Could communicate with a gateway bridging a private medical devices network and a public network. That seems a reasonable way to provide control and access.
I believe that it's strongly related to the dashboard software being targeted towards "familiarity" by the doctors / customers and having old GUI-centric software from back in the mid-90s ported to run on Windows over the decades prettied up back when there was nothing really viable for end-user accessible embedded systems besides even more grotesquely expensive custom software with even less capabilities and far worse SDKs than anything under Windows back in, say, 1994. This isn't that different to me than banking software with a COBOL backend with Java middleware and a PHP frontend that's extremely common for retail banking sector.

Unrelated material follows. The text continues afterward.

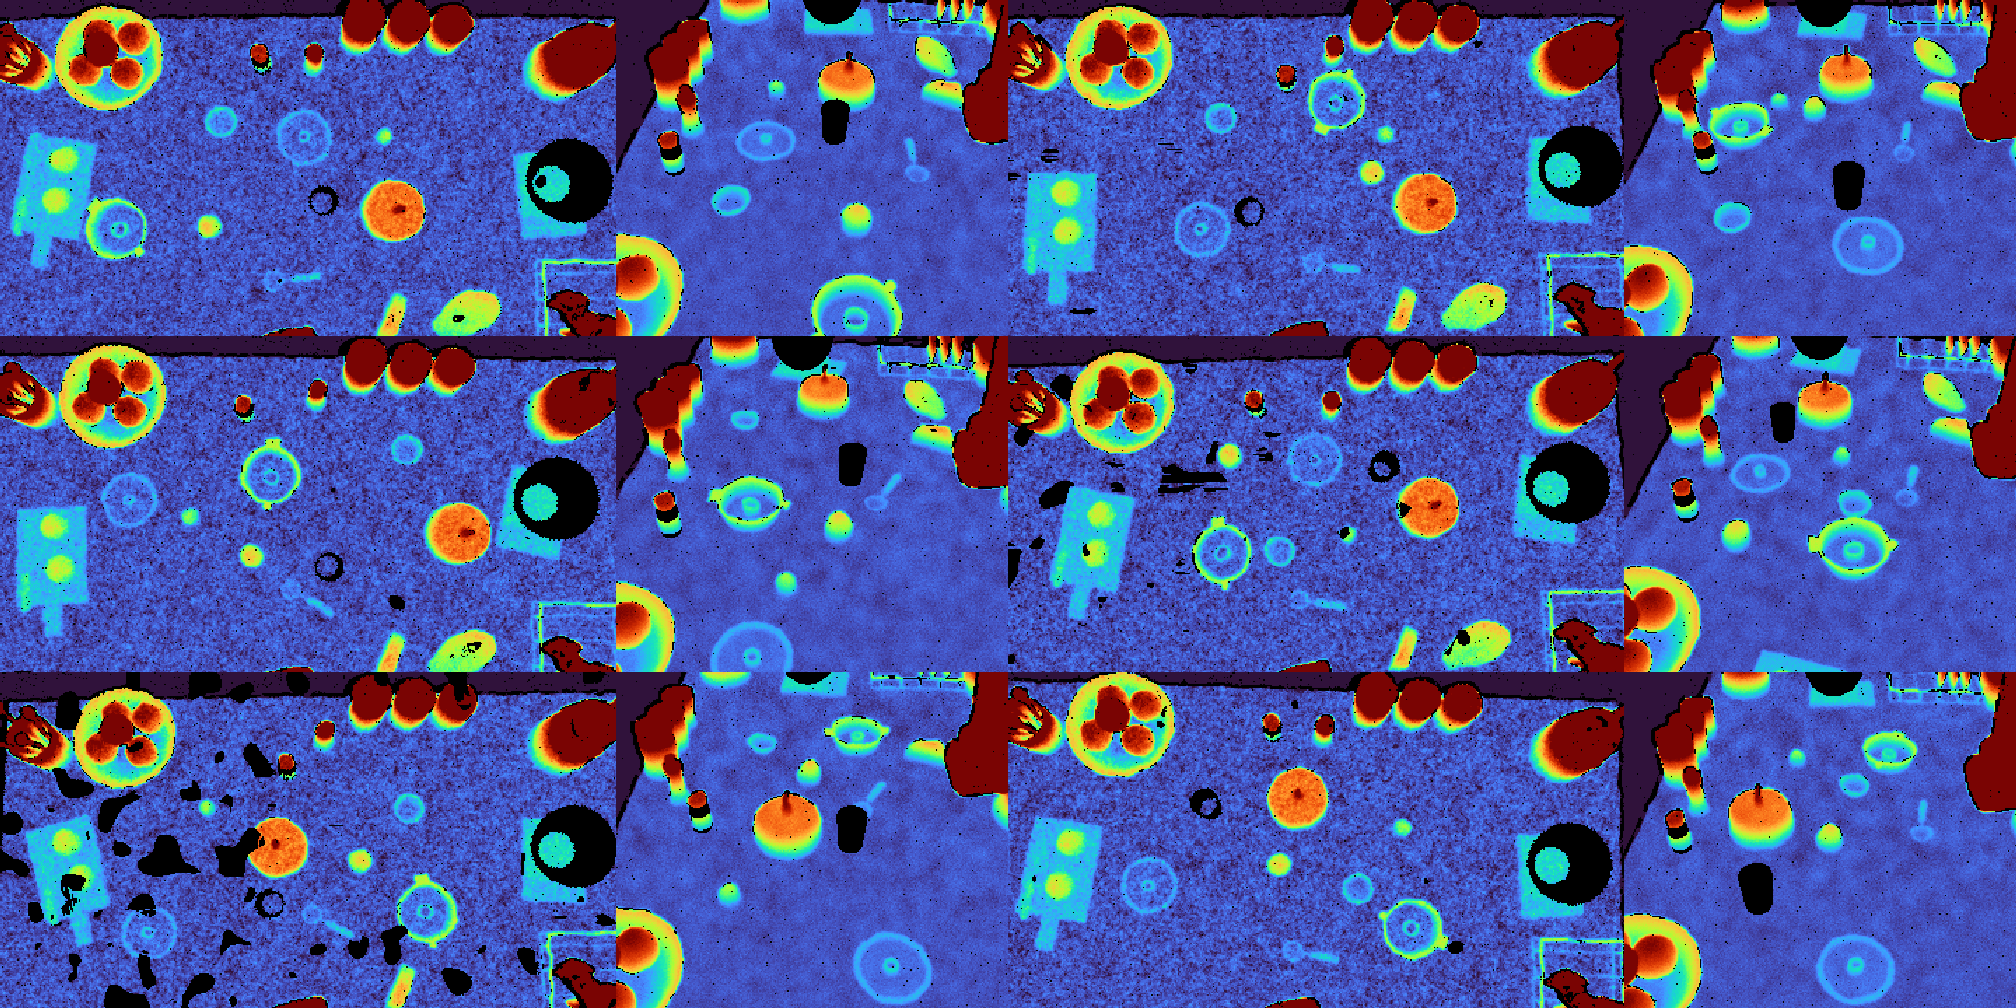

Given the sheer amount of overhead in enterprise BS medical hardware has (read: sales people likely get the biggest chunk of the absorbed costs) it wouldn't be a surprise to me that the engineering teams amount to a skeleton crew while 70%+ of the personnel involved are non-engineers that override the professional decisions of the engineers.

I feel there are two very contradictory views on HN. The first of these, is that anything safety critical needs to land on an RTOS. The second of these, is to avoid C.

Both of these have reasons behind them and appear to make sense. Leaders in the RTOS space appear to be QNX and vxworks. Suitable languages people raise are Rust and Go.

Based on some Google time, neither of these platforms support either of these OS's. Multiple "Introduction to vxworks" documents are all exclusively in C.

In terms of accessibility, safe languages are far easier for someone to get their hands on, test to death, than some of the OS's recommended.

I never realized just how lucky I was to have been born when I was. I can't imagine building embed devices which aren't running a very simply super loop or an ARM RTOS.